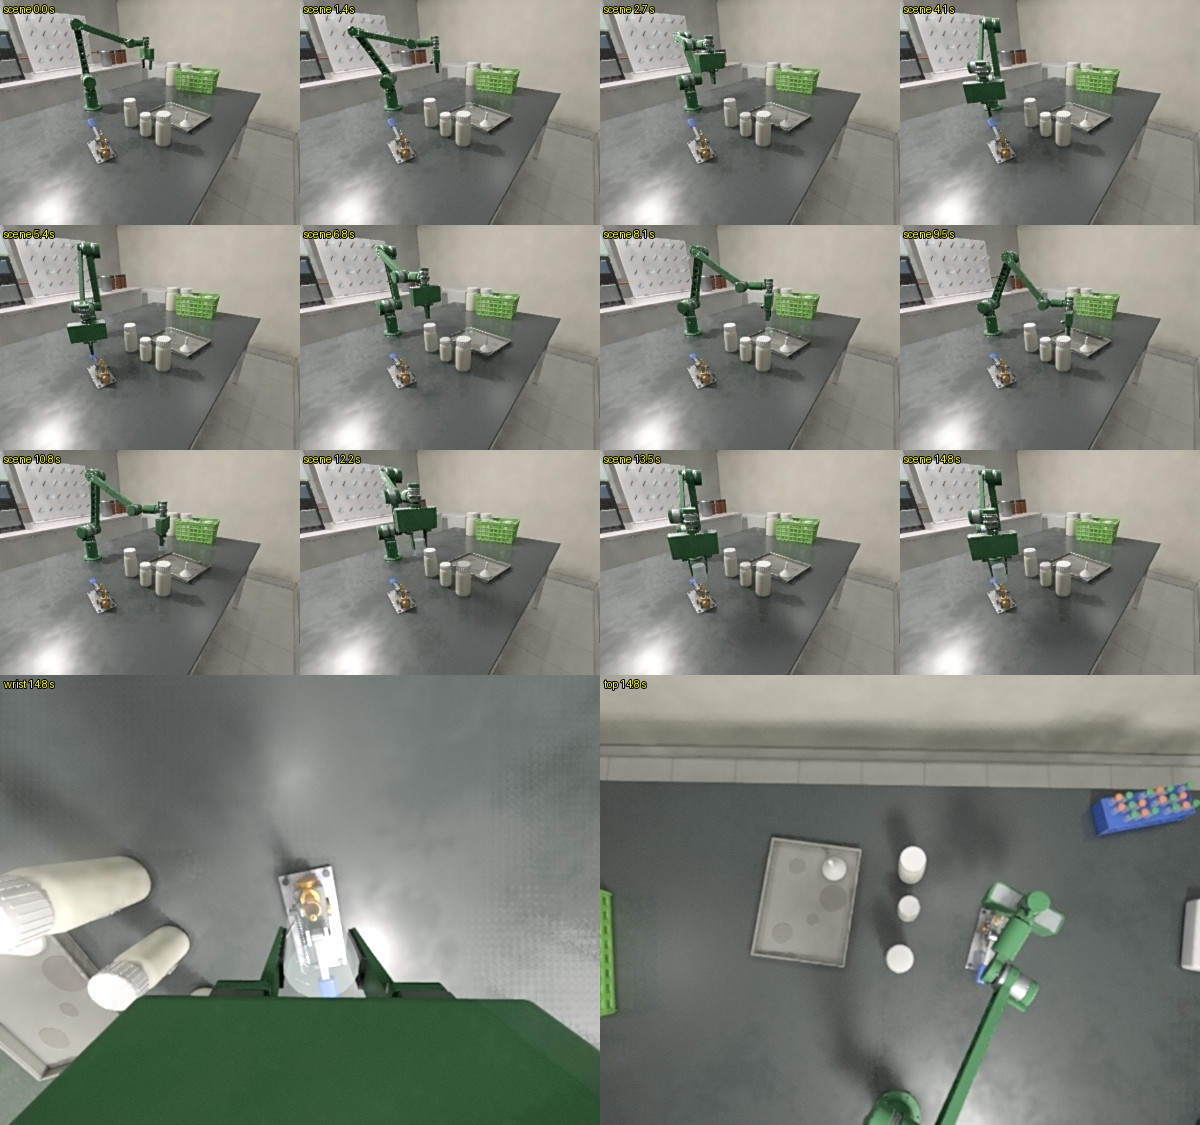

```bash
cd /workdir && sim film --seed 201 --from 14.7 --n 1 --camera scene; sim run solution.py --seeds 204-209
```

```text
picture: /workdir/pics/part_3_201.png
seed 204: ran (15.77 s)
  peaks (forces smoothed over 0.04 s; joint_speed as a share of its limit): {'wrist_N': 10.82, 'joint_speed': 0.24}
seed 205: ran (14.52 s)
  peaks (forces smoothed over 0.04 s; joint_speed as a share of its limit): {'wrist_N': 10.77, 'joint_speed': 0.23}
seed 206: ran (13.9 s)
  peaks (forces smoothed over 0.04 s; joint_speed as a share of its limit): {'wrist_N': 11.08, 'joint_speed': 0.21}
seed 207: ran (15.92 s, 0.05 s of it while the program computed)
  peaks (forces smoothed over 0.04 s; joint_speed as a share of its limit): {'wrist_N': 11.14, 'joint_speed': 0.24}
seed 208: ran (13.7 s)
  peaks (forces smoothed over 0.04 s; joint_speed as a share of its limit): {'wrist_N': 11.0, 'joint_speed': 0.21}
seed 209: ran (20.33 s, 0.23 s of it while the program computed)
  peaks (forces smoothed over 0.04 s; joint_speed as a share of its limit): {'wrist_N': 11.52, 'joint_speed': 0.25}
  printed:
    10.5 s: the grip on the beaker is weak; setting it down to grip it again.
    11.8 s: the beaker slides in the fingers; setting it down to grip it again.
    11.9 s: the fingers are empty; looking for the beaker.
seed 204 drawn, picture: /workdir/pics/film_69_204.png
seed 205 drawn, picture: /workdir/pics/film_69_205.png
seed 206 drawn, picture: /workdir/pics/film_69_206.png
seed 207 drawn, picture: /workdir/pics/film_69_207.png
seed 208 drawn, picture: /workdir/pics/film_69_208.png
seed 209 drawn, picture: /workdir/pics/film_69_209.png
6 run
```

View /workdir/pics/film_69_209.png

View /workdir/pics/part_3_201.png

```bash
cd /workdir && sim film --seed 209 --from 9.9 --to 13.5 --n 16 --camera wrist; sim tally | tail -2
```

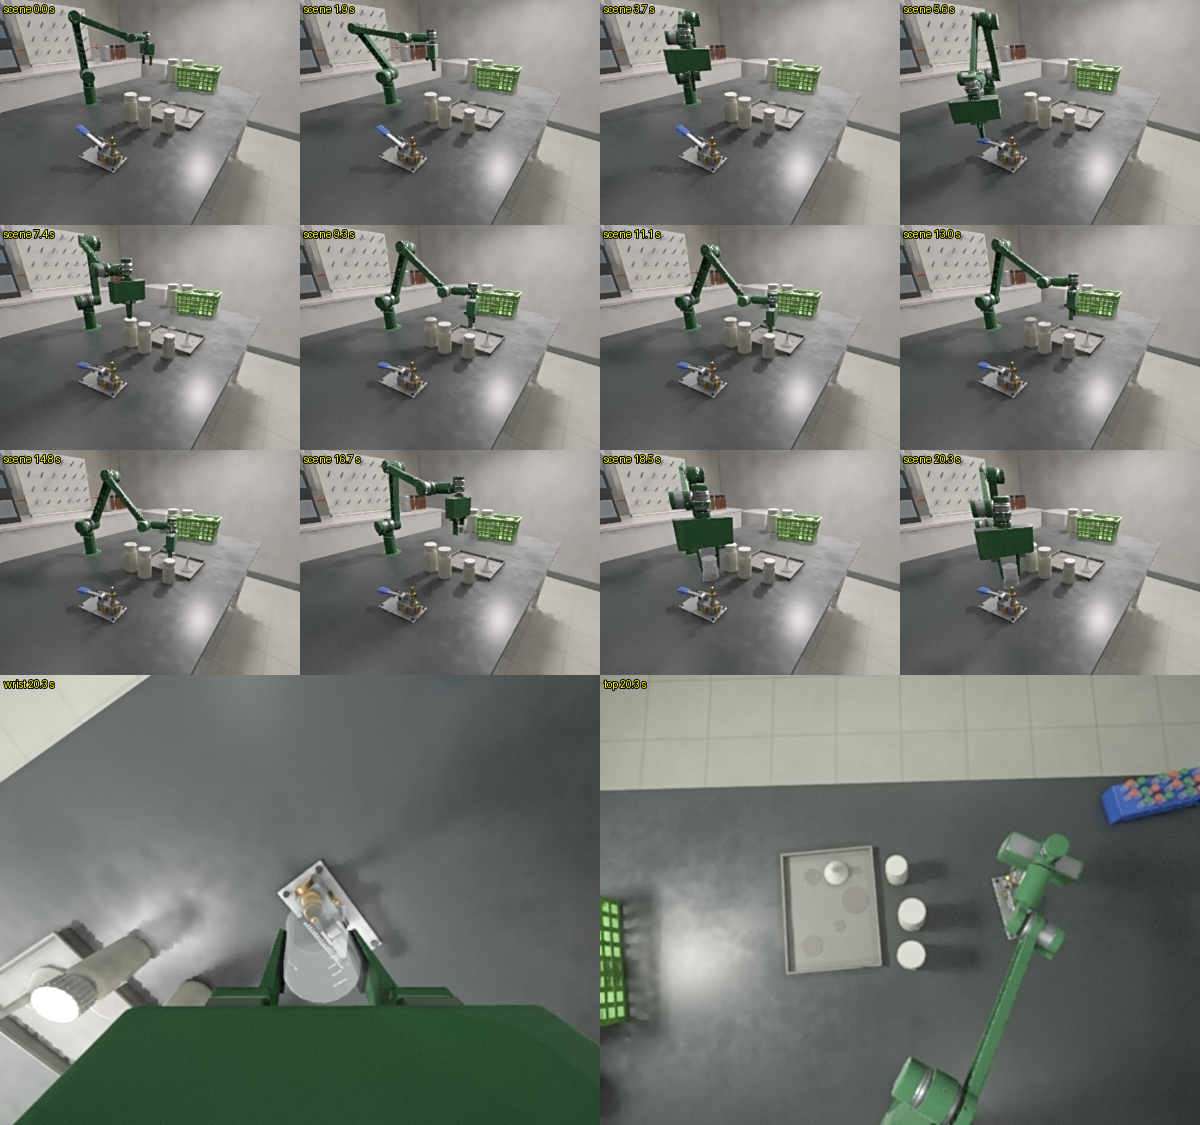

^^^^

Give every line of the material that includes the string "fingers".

    11.8 s: the beaker slides in the fingers; setting it down to grip it again.
    11.9 s: the fingers are empty; looking for the beaker.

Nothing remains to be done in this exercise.